Tanpa menunggu lebih lama, ia segera berjalan keluar bersama Theodore. Begitu melewati pintu, napasnya terasa lebih lega.

Di luar, Shela Wijaya sudah menunggu di depan rumah dengan mobil hitam mengilapnya. Begitu melihat Isabella keluar, Shela tersenyum lebar dan melambaikan tangan.

"Ayo cepat! Aku ingin menunjukkan sesuatu padamu!" serunya penuh semangat.

Isabella tersenyum samar dan mempercepat langkahnya menuju mobil. Sebelum masuk Theodore berkata "Shela apa perlu aku yang mengantar kalian berdua?"

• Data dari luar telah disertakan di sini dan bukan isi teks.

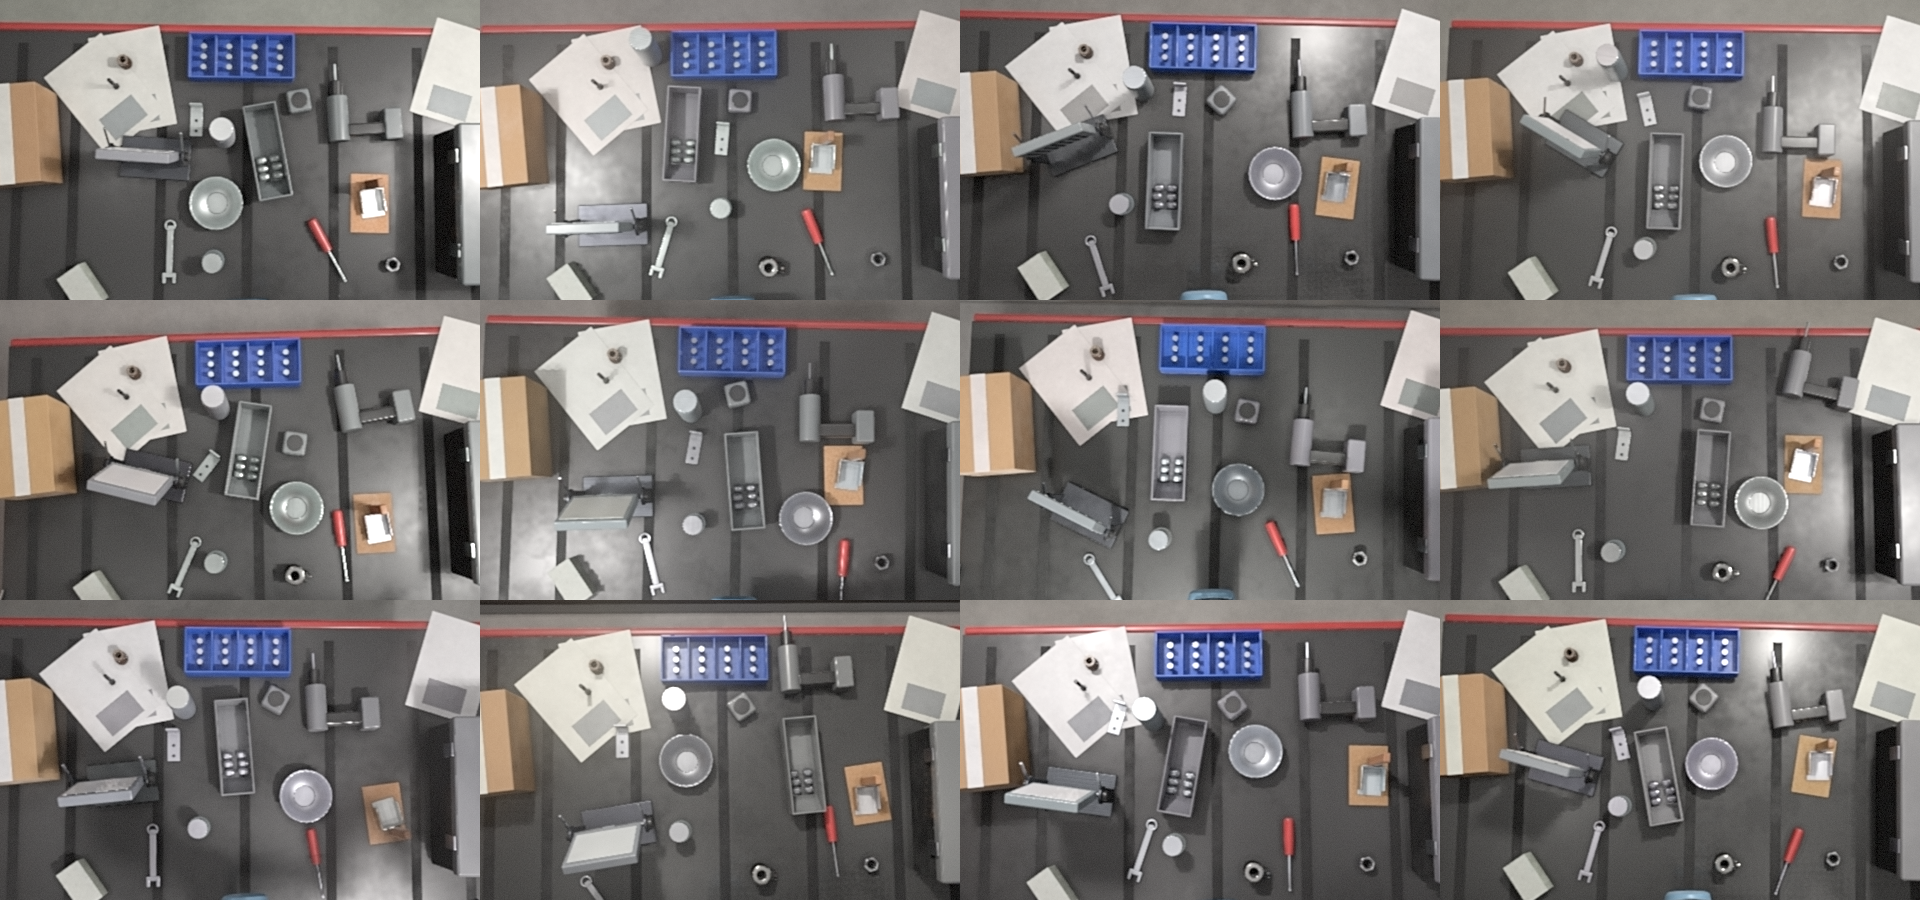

Shela langsung mengerutkan keningnya "Apa? tidak perlu, Tuan Muda Sinclair sebaiknya memperhatikan kondisi Hilda saja. Khawatirnya stok tisu di kota Lithen besok menipis, karena dia menangis sepanjang hari. Untuk Bella jangan khawatir, aku akan menjaganya"

Theodore menatap Isabella dengan serius memperingatkan "Bella, ingat waktumu hanya dua jam".

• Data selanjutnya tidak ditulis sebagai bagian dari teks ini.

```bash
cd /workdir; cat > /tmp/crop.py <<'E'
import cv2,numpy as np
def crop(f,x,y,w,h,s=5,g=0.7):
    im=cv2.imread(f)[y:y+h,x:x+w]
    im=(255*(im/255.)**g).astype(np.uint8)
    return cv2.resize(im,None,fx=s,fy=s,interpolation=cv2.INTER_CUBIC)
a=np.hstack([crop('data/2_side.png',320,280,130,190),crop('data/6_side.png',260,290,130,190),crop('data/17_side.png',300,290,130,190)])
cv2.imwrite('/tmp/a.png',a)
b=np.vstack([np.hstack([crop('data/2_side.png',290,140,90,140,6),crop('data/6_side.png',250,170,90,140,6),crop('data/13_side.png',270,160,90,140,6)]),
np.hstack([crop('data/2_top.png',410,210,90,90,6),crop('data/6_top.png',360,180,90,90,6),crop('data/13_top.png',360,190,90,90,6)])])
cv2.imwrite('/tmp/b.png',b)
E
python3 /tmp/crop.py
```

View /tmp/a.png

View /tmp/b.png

Setelah menutup pintu mobil, kendaraan perlahan melaju menjauhi rumah keluarga Sinclair.

Shela menyandarkan punggungnya, lalu melirik Isabella dengan ekspresi kesal "Ingat, waktumu cuma dua jam." Ia mendesah dramatis. "Dasar Theo, selalu menyebalkan! Seolah-olah kamu ini anak kecil yang perlu diawasi setiap saat. Mereka bahkan tidak seperti itu terhadap Hilda. Bella, bersyukurlah kamu memiliki aku sebagai sahabat, jika tidak tidak tahu alasan apa yang akan kamu katakan kepada mereka jika ingin keluar"

Tiba-tiba, ekspresinya berubah penuh antusias. "Oh iya, Bella! Bagaimana kondisi Hilda sekarang?" tanyanya dengan mata berbinar, jelas sekali ia penasaran.

Isabella tersenyum tipis, mengingat kejadian tadi. Dengan nada ringan, ia menjawab, "Dia diceraikan."

Shela terperanjat. "Apa? Serius?" Kemudian, ia menutup mulutnya, menahan tawa yang hampir meledak. "Kalau ini sampai tersebar, dia pasti tidak akan punya muka untuk muncul di hadapan orang banyak!" Isabella hanya tersenyum tanpa menanggapi lebih jauh.

"Oh iya, Bella, apa yang ingin kamu lakukan hari ini?" tanya Shela sambil menoleh ke arah Isabella.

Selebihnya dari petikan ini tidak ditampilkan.